At the end of the funeral, when everyone was filing by one last time, the pianist played the old song, “The Old Rugged Cross.” I hadn’t heard it in years, and it kind of washed over me for a minute without my giving it a second notice.  But then the words started playing through my mind, and all of a sudden that old song planted itself in my heart and became a treasure to me.

I’ll cherish that old rugged cross,
Till my trophies at last I lay down.
I will cling to the old rugged cross,
And exchange it some day for a crown!

That song isn’t precious to me just because I associate it now with my Grandpa. I do, but that’s not the point. The point is that that old song expresses the glorious hope that we cling to so tightly as Christians—the glorious hope that is now sight for my Grandpa. Last Sunday night, my grandfather laid all his trophies down, and once and for all exchanged that old rugged cross for a crown. And by God’s grace, I will some day do the same.

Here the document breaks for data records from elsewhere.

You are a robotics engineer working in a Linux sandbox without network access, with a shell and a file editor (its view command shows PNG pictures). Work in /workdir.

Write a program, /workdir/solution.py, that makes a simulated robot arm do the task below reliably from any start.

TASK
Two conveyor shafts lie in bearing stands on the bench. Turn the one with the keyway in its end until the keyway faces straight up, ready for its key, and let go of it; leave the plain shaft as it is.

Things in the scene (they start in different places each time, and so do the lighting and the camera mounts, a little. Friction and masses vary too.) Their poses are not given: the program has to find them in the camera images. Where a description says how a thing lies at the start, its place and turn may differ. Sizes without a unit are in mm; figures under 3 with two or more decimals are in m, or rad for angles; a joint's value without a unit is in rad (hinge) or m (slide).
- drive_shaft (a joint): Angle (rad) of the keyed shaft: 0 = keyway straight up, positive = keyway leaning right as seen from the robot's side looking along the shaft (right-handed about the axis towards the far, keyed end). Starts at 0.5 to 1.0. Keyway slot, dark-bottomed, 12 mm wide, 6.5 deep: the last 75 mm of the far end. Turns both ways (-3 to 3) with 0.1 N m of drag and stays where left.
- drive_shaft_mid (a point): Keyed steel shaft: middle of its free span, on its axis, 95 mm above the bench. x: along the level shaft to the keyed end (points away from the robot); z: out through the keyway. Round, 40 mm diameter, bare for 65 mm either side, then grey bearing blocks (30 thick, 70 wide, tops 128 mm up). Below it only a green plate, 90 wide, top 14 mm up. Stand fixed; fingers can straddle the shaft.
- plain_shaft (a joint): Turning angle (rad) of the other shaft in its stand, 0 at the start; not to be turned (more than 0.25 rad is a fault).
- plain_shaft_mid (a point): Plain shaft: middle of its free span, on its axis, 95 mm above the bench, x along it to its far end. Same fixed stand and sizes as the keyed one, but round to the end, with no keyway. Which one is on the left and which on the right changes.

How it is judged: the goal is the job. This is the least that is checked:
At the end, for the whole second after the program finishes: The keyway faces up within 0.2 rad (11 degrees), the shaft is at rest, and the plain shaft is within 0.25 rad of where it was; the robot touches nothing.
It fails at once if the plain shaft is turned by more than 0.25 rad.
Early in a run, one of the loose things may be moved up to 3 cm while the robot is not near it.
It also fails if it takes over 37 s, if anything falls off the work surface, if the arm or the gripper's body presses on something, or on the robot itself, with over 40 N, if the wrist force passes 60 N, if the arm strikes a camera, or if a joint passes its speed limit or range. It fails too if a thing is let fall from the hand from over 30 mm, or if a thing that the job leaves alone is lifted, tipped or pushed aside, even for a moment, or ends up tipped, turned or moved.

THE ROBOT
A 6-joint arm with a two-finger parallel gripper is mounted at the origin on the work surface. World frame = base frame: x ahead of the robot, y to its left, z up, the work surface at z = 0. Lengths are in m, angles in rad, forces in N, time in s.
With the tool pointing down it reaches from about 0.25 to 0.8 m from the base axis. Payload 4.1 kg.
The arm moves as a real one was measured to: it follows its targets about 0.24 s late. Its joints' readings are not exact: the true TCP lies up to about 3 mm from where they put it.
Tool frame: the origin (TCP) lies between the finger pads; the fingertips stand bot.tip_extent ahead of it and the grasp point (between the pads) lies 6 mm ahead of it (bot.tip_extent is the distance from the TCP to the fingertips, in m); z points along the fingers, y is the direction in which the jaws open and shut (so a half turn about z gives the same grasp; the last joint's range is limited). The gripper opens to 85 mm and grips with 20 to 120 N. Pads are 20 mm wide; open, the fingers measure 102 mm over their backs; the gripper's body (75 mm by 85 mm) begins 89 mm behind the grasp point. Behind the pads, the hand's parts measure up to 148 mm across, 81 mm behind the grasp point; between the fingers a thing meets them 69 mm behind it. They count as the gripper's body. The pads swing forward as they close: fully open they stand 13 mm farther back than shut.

This side of eternity, death is still a powerful and heartrending thing. You can’t hold back that thought when you see that casket being lowered into that muddy hole in the ground. But death is not as powerful, and it is not as heartrending, as our hope in Jesus Christ is glorious.  

I cried when they buried my Grandpa. But there was joy in the sadness, too. I mourned—I still mourn—but not as one who has no hope. No, I mourn as one who knows beyond a shadow of doubt that Jesus died and rose again, and so I know that God will bring with Jesus those who have died in him. One day, one day soon, the Lord himself will come down from heaven, with a loud command, with the voice of the archangel and the trumpet blast of God.

And then my Grandpa will rise again. He will be changed—in a flash, in the twinkling of an eye, at the last trumpet. For the trumpet will sound, the dead will be raised imperishable, the mortal will be clothed with immortality, and once and for all, death will be swallowed up in victory. And so we will be with the Lord forever.

So Death, tell me again.  Whatever happened to your sting?